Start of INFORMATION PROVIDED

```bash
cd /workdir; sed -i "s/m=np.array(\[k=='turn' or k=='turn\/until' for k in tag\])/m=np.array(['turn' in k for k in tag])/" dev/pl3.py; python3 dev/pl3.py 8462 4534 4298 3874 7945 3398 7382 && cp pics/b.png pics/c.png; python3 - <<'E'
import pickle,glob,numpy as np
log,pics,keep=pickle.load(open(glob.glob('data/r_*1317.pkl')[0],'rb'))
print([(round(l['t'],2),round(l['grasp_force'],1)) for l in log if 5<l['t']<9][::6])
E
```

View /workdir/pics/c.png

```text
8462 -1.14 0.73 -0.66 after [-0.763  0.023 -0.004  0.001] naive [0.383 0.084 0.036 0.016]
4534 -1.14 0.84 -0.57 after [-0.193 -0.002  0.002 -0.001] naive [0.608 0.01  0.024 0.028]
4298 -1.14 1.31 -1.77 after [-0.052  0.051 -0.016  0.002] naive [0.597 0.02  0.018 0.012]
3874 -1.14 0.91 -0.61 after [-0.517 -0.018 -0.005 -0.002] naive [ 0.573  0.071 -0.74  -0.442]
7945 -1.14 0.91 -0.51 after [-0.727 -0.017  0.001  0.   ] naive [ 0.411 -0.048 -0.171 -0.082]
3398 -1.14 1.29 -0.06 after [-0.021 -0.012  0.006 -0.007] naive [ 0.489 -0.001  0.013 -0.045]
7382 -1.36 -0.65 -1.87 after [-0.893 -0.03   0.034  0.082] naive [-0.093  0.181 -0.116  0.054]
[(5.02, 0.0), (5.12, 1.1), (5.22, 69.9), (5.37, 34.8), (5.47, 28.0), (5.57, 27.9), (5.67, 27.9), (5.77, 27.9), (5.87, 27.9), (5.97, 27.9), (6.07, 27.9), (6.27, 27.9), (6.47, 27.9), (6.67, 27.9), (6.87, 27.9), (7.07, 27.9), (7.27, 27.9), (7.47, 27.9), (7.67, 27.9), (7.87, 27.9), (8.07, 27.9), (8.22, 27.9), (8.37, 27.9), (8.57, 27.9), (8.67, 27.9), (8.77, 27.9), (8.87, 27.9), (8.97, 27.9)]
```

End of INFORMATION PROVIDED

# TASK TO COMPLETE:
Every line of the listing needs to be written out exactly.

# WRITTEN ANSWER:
```bash
cd /workdir; sed -i "s/m=np.array(\[k=='turn' or k=='turn\/until' for k in tag\])/m=np.array(['turn' in k for k in tag])/" dev/pl3.py; python3 dev/pl3.py 8462 4534 4298 3874 7945 3398 7382 && cp pics/b.png pics/c.png; python3 - <<'E'
import pickle,glob,numpy as np
log,pics,keep=pickle.load(open(glob.glob('data/r_*1317.pkl')[0],'rb'))
print([(round(l['t'],2),round(l['grasp_force'],1)) for l in log if 5<l['t']<9][::6])
E
```

View /workdir/pics/c.png

```text
8462 -1.14 0.73 -0.66 after [-0.763  0.023 -0.004  0.001] naive [0.383 0.084 0.036 0.016]
4534 -1.14 0.84 -0.57 after [-0.193 -0.002  0.002 -0.001] naive [0.608 0.01  0.024 0.028]
4298 -1.14 1.31 -1.77 after [-0.052  0.051 -0.016  0.002] naive [0.597 0.02  0.018 0.012]
3874 -1.14 0.91 -0.61 after [-0.517 -0.018 -0.005 -0.002] naive [ 0.573  0.071 -0.74  -0.442]
7945 -1.14 0.91 -0.51 after [-0.727 -0.017  0.001  0.   ] naive [ 0.411 -0.048 -0.171 -0.082]
3398 -1.14 1.29 -0.06 after [-0.021 -0.012  0.006 -0.007] naive [ 0.489 -0.001  0.013 -0.045]
7382 -1.36 -0.65 -1.87 after [-0.893 -0.03   0.034  0.082] naive [-0.093  0.181 -0.116  0.054]
[(5.02, 0.0), (5.12, 1.1), (5.22, 69.9), (5.37, 34.8), (5.47, 28.0), (5.57, 27.9), (5.67, 27.9), (5.77, 27.9), (5.87, 27.9), (5.97, 27.9), (6.07, 27.9), (6.27, 27.9), (6.47, 27.9), (6.67, 27.9), (6.87, 27.9), (7.07, 27.9), (7.27, 27.9), (7.47, 27.9), (7.67, 27.9), (7.87, 27.9), (8.07, 27.9), (8.22, 27.9), (8.37, 27.9), (8.57, 27.9), (8.67, 27.9), (8.77, 27.9), (8.87, 27.9), (8.97, 27.9)]
```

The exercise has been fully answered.